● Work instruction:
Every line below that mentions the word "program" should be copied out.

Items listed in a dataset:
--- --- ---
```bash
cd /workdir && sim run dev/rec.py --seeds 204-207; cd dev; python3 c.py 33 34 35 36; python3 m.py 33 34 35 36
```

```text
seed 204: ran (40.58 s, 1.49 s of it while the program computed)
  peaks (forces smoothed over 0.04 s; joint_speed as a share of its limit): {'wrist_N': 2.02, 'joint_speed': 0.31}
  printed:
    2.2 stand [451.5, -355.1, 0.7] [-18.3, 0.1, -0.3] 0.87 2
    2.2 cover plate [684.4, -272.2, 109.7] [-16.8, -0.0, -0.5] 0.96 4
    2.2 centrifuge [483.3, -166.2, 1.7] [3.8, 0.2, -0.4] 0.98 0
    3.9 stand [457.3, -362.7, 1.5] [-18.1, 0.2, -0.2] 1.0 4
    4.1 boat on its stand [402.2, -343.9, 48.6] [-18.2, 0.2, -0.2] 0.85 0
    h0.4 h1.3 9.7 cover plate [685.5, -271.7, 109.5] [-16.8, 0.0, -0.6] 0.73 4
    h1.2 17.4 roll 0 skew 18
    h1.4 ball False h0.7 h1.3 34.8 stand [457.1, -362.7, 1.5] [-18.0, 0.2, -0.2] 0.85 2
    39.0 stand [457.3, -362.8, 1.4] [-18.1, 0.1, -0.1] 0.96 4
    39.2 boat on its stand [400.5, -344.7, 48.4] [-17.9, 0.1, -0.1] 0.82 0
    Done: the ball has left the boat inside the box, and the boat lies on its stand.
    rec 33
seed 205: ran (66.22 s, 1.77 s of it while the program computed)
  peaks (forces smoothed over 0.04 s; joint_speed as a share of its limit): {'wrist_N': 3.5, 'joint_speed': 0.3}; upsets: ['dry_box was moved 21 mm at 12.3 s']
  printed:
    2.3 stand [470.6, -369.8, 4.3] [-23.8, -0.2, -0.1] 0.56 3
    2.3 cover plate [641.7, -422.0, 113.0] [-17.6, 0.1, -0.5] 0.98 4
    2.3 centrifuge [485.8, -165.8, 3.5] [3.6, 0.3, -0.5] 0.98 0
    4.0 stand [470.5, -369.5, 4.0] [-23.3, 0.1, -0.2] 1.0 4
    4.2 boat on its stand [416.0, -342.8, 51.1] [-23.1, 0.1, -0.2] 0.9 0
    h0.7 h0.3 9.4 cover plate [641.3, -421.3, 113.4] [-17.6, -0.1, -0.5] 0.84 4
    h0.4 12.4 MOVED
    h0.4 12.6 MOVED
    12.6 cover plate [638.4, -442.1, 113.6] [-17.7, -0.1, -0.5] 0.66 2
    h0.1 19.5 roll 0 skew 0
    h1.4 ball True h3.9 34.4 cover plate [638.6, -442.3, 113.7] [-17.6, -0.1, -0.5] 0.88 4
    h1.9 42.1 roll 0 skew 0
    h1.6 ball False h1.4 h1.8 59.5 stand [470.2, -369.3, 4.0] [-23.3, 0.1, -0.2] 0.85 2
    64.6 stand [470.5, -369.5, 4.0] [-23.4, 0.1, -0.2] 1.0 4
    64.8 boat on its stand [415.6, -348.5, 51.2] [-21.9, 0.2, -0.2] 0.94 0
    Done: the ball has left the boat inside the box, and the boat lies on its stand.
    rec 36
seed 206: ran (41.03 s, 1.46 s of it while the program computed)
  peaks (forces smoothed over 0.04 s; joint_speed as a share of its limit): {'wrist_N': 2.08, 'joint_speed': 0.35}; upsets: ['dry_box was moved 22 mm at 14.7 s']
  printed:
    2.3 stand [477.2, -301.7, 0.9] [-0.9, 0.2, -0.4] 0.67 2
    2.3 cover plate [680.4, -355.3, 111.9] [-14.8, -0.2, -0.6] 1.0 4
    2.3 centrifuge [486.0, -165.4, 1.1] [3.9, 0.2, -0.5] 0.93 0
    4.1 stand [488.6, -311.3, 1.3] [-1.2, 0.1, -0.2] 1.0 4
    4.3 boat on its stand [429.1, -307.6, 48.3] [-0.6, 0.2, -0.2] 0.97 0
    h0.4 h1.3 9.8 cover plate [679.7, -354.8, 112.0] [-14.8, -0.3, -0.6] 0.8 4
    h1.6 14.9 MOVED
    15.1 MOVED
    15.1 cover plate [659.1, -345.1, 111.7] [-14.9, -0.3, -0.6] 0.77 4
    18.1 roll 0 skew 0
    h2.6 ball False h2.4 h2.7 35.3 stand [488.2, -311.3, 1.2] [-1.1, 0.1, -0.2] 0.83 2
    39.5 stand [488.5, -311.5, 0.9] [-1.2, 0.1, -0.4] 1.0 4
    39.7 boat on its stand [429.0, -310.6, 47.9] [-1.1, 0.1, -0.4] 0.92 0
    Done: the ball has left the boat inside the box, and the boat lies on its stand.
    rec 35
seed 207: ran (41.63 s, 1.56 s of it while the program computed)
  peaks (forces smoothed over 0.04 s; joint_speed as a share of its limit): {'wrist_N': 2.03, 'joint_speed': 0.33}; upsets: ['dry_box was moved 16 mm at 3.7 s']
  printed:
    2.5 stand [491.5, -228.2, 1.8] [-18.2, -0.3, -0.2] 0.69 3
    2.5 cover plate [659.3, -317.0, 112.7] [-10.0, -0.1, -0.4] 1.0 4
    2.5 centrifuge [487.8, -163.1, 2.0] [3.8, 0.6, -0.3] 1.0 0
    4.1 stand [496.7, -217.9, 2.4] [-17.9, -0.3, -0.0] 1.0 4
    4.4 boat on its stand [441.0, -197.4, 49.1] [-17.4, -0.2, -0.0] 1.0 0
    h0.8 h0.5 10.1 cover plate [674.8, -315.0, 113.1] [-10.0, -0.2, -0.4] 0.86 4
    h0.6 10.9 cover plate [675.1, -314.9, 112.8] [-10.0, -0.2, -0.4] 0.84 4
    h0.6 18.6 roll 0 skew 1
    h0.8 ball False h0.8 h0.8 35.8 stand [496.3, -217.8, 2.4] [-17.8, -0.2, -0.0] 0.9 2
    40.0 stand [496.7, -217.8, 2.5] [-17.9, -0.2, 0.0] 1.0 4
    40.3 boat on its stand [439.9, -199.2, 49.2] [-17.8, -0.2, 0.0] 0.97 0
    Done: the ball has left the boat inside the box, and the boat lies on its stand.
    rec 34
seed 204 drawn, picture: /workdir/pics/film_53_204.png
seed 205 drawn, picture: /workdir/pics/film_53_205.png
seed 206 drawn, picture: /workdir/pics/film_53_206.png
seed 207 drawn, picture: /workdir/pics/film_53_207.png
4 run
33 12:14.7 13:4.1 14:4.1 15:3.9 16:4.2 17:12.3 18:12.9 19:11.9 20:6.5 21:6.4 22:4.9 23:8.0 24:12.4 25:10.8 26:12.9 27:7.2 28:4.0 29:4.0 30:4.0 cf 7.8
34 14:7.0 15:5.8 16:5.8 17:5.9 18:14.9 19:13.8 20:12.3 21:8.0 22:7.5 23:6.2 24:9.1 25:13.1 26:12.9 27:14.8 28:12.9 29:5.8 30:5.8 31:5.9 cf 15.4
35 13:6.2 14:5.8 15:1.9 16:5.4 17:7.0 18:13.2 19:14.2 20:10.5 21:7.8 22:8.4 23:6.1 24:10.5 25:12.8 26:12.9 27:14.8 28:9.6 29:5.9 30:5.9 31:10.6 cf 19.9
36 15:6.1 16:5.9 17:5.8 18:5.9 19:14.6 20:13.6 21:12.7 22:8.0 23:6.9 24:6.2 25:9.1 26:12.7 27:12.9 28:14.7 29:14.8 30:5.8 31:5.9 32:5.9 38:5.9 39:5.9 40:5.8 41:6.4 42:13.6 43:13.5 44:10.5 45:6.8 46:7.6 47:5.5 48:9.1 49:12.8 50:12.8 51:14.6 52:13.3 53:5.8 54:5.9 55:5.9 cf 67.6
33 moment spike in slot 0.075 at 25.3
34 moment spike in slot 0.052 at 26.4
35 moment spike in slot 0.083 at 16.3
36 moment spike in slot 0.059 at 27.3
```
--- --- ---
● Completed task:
seed 204: ran (40.58 s, 1.49 s of it while the program computed)
seed 205: ran (66.22 s, 1.77 s of it while the program computed)
seed 206: ran (41.03 s, 1.46 s of it while the program computed)
seed 207: ran (41.63 s, 1.56 s of it while the program computed)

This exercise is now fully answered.